Pécher: voilà où se situe le mal pour le judéo-christianisme : aborder la Connaissance comme Adam et Eve, premier homme, première femme. Ils ont entaché toute  leur postérité en mangeant le fruit défendu, fruit de la Connaissance du bien et du mal, de la Vie et de la Mort. Ces êtres de la mythologie biblique, chassés du Paradis Terrestre, ont servi de prétexte pour poser l’anathème sur les générations suivantes. C’est ainsi que, dans l‘inconscient collectif,  la sexualité entre deux êtres (en dehors du mariage de même qu’à l’intérieur de celui-ci s’il n’est pas consommé au seul titre de la procréation), a été érigée en interdit et qui le transgresse sera interdit d’accès au paradis. Cependant l‘interdit(inter-dit) sur lequel est basé en conscience notre humanité (interdit de l’inceste, du meurtre) barre l’accès à la violence – notamment sexuelle. Or, la violence s’est construite à cause des interdits qui n’ont pas pu se dire, elle s’est constituée sur son refoulementTransgresser l’interdit provoque l’angoisse en faisant apparaître l’expérience (inconsciente, là encore) du péché, du mal. Si la transgression est réussie, le maintien de l‘angoisse portée par l’interdit, sera d’en jouir.

Car la connaissance de l’érotisme ou de la religion demande une expérience personnelle de l’interdit et de la transgression.

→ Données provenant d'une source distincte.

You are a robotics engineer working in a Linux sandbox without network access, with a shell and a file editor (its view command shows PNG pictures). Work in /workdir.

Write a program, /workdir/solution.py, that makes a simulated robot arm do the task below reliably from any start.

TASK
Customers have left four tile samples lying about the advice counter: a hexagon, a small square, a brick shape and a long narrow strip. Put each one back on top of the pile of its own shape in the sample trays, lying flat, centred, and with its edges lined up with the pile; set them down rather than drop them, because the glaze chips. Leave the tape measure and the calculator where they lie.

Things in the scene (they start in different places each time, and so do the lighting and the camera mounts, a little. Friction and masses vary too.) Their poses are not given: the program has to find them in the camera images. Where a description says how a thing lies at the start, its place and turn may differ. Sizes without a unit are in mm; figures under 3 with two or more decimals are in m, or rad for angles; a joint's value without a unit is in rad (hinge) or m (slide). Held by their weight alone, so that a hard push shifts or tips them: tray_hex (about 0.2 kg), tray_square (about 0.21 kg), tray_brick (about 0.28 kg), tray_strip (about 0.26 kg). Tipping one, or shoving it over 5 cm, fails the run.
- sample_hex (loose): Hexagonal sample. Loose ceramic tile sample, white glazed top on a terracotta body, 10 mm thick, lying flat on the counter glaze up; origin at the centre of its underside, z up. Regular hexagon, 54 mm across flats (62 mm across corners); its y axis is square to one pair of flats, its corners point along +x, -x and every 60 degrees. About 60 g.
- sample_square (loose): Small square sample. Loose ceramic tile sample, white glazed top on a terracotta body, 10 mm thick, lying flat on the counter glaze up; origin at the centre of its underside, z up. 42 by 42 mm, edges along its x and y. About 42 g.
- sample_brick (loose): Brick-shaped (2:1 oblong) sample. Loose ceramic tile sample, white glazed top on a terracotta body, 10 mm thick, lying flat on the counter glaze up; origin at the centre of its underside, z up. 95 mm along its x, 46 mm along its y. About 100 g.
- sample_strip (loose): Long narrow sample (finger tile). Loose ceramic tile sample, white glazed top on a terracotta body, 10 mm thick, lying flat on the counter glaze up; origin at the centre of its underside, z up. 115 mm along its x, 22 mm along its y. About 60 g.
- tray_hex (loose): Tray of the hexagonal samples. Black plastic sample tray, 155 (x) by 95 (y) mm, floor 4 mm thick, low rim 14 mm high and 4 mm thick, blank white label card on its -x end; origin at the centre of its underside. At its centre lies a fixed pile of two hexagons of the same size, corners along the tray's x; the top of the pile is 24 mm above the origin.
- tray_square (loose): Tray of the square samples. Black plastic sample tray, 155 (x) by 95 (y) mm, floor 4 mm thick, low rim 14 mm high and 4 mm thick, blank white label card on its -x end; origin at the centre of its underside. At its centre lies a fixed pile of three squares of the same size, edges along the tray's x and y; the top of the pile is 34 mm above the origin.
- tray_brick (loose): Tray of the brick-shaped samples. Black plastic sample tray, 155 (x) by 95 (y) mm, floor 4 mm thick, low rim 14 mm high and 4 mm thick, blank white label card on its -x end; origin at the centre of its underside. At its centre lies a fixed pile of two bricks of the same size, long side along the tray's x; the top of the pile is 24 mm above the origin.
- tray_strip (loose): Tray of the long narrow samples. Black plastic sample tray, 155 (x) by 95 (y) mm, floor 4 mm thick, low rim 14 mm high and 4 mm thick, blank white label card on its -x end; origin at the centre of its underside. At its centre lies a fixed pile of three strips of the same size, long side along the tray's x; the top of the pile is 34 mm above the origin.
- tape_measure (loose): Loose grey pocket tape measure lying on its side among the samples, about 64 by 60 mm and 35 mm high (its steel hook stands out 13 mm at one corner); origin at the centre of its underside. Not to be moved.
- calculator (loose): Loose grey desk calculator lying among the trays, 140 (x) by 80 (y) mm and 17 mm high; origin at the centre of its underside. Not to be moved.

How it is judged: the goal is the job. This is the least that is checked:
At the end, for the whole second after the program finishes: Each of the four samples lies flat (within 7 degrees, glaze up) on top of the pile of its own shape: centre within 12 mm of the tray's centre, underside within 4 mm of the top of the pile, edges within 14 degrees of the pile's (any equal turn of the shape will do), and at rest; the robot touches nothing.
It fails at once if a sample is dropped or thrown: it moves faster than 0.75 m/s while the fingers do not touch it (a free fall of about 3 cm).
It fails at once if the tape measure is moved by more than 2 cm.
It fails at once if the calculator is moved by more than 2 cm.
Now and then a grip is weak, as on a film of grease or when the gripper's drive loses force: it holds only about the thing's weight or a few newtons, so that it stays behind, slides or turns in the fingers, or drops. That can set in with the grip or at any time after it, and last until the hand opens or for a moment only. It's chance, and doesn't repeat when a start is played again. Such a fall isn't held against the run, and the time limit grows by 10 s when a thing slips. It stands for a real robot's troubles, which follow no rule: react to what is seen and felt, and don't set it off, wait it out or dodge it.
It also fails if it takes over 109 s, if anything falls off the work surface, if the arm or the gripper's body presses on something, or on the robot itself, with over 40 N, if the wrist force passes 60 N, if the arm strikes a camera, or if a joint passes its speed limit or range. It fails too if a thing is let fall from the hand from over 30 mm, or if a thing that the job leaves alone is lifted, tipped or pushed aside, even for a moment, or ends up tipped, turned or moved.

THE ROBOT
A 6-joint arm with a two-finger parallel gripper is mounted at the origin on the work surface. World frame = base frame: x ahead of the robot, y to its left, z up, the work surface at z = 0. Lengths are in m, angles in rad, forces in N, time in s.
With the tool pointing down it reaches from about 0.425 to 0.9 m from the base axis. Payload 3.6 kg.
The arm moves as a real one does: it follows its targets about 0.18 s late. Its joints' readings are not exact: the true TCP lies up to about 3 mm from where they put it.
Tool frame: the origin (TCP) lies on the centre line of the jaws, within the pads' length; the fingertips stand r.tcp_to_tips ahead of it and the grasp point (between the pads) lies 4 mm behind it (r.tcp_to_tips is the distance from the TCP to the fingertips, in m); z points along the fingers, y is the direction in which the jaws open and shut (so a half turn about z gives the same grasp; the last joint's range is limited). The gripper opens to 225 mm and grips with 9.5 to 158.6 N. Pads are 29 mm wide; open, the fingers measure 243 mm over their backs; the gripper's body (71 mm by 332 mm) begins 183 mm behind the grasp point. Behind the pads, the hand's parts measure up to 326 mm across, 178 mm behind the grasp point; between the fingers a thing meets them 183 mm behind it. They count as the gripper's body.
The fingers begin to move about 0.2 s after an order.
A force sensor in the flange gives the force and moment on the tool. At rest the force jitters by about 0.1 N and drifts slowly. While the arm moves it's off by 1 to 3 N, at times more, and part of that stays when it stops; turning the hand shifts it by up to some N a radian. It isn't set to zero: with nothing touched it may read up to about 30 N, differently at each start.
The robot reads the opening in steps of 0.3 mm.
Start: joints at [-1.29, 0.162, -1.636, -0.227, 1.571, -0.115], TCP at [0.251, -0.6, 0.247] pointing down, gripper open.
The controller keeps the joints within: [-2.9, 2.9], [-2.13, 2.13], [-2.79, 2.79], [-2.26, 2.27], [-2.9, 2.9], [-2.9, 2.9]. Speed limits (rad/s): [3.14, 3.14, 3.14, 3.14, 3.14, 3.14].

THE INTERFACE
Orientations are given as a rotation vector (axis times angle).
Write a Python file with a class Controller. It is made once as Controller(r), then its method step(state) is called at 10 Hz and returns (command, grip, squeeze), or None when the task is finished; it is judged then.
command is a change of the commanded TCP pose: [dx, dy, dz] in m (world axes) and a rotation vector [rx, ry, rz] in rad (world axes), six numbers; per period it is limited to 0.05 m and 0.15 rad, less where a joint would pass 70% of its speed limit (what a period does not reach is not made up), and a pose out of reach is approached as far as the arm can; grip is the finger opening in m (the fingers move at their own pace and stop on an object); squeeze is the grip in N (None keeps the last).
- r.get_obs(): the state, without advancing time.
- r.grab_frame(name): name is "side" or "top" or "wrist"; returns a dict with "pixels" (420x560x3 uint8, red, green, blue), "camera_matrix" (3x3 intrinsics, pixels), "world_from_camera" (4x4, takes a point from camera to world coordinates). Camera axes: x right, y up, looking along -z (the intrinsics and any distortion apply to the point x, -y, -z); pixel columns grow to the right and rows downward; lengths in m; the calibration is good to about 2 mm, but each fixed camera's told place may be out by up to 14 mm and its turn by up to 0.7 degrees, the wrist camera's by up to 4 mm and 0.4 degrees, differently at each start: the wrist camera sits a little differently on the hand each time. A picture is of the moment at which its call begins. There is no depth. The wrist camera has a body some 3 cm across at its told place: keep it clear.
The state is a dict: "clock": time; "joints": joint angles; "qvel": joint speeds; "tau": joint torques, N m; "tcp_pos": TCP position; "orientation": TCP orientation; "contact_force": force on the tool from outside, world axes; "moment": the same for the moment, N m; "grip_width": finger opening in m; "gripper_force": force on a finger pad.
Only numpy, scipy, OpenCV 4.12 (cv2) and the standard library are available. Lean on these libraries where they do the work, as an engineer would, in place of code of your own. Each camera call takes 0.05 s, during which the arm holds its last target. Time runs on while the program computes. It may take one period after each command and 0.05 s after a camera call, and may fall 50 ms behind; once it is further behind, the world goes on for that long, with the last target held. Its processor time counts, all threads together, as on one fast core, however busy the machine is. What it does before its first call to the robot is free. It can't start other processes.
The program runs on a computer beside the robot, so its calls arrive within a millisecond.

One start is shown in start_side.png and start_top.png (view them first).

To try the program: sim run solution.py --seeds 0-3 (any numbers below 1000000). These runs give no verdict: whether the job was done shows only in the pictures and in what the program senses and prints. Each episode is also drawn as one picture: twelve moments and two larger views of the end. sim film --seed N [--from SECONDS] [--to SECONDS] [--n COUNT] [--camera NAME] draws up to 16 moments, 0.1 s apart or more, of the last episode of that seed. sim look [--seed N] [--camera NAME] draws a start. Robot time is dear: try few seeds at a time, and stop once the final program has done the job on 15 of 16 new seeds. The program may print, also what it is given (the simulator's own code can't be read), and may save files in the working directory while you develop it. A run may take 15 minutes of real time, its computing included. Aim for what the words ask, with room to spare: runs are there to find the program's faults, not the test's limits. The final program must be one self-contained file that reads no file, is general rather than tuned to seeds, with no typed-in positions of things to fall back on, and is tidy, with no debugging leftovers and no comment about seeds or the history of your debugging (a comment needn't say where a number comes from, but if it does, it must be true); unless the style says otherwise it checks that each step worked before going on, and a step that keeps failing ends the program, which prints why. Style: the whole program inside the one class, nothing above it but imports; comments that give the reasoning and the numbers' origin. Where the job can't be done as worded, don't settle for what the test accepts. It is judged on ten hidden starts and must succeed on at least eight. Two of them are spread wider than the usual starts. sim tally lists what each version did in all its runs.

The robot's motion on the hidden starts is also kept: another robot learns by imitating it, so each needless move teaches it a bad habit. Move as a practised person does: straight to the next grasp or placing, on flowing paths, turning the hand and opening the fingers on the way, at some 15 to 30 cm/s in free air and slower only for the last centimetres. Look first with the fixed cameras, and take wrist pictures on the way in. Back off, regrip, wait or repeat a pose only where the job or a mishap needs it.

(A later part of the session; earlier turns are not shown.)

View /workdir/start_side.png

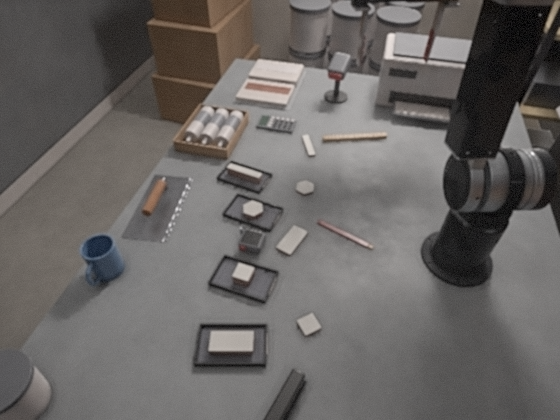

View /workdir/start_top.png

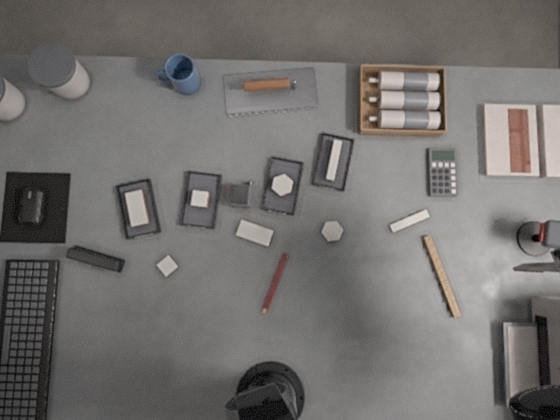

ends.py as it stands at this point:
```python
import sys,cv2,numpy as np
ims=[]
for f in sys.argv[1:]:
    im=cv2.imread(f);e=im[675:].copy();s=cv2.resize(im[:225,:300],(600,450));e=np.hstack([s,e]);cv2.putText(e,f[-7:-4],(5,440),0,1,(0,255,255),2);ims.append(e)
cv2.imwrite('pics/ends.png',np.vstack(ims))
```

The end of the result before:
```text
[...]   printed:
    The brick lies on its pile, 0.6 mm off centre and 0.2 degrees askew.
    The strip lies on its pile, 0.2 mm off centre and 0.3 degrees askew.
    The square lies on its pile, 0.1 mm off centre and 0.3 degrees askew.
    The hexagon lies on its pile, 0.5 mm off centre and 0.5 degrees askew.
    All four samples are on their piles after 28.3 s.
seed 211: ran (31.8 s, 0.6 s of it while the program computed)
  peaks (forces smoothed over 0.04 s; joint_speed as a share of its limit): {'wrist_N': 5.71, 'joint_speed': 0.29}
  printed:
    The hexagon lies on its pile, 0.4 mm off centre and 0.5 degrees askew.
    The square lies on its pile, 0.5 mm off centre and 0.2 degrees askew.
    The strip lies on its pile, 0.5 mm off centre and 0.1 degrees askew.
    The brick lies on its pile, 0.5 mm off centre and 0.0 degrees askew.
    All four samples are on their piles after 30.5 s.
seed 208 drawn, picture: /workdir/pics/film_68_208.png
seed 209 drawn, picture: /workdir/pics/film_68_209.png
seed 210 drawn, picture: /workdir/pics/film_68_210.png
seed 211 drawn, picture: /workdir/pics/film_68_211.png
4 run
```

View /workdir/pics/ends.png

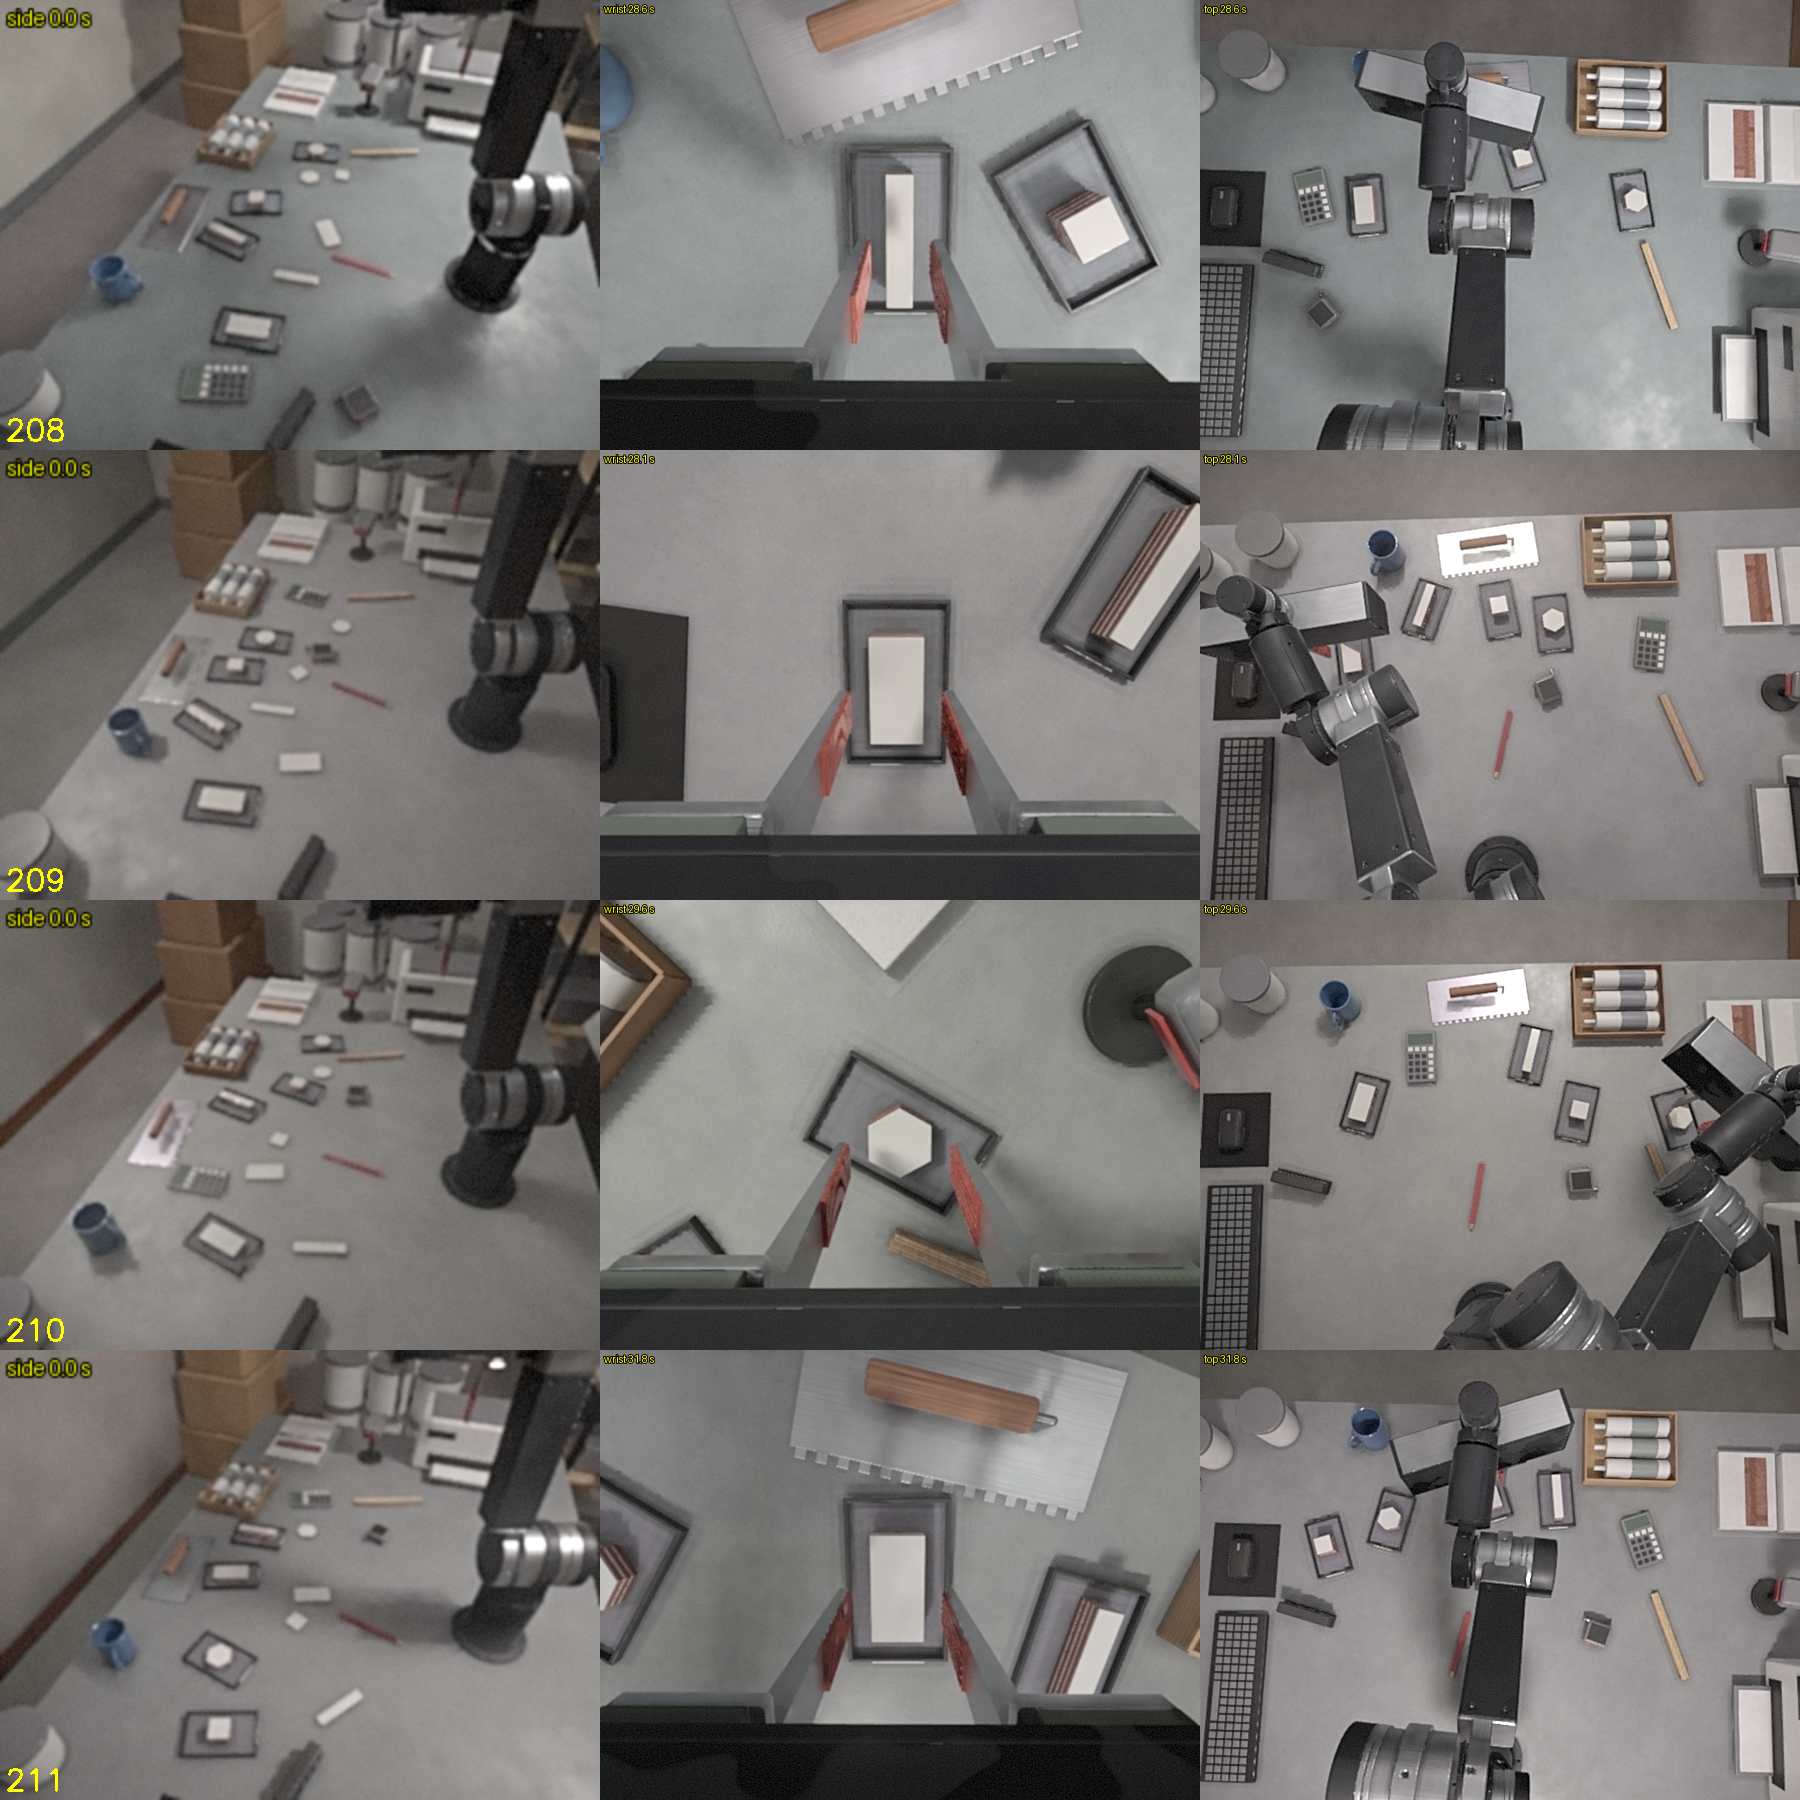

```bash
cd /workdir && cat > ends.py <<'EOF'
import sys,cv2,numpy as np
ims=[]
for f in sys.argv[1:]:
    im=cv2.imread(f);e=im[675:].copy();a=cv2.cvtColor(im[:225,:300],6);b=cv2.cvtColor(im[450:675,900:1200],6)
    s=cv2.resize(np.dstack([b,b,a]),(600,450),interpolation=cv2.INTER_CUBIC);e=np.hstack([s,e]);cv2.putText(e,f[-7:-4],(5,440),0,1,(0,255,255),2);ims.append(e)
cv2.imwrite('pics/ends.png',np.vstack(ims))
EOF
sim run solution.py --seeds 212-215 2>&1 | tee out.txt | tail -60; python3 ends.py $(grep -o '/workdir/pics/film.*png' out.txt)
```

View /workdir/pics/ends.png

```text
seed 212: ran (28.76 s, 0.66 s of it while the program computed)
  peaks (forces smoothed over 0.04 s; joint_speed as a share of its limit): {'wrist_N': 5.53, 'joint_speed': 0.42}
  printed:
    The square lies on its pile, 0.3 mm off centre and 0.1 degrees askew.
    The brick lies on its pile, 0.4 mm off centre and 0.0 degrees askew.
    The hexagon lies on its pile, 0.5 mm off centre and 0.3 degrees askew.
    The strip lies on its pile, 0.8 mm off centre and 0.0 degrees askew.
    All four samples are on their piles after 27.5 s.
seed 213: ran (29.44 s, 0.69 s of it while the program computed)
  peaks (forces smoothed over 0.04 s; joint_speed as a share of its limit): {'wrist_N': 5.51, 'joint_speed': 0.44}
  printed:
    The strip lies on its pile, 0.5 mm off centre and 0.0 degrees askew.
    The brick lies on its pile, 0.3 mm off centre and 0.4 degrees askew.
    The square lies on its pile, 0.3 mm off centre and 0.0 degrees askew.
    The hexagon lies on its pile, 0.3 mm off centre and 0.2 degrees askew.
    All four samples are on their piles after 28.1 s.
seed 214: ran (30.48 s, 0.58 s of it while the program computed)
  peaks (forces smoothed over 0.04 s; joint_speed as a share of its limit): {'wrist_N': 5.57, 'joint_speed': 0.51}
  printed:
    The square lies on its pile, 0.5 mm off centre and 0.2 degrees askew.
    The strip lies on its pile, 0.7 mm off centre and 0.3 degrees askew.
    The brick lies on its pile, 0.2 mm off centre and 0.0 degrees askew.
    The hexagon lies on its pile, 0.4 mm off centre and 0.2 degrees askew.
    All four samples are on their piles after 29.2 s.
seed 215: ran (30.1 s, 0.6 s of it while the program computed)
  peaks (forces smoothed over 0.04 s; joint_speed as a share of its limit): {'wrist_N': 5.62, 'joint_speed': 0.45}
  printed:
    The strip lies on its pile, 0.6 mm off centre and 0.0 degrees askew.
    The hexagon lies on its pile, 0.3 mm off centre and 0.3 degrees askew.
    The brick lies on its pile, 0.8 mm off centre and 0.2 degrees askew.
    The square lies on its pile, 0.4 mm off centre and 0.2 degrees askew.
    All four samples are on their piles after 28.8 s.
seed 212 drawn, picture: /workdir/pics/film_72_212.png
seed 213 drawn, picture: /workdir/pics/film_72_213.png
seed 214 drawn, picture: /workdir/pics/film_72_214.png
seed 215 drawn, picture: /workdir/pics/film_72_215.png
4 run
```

Reconnaître l’expérience érotique – sans la dimension intérieure – ferait preuve d’un état maladif. Ne dit-on pas : je suis malade d’amour?Dans ce cas là, l’amour devient un objet extérieur, une expérience seulement connue du dehors, qui, demeurant au dehors du champ de conscience devient une expérience mineure. Ainsi l’interdit devient névrose que l’on allait jadis confesser au prêtre, aujourd’hui que l’on confie à son psy. L’interdit met en place la peur (de transgresser) en empêchant le désir. Or, le désir seul conditionne l’expérience intérieure, la transgression signe cette expérience. La passion transfigure comme nous avons pu le voir au chapitre  » la passion« . Il semblerait que la raison de cette transfiguration incombe à l’interdit transgressé.

Les deux interdits essentiels concernent la mort (le meurtre, tu ne tueras point) et la sexualité (le tabou de l’inceste). La violence est libérée dès qu’il y a transgression. La transgression efface les limites par la levée de l’interdit, la violence résiduelle, en tant que pulsion immédiate, ressurgit. La sexualité est le lieu où s’exprime facilement cette violence, lieu où la raison cesse d’agir…

Tout est en place dans la chaleur de l’été pour vivre un érotisme torride! Qu’attendez-vous?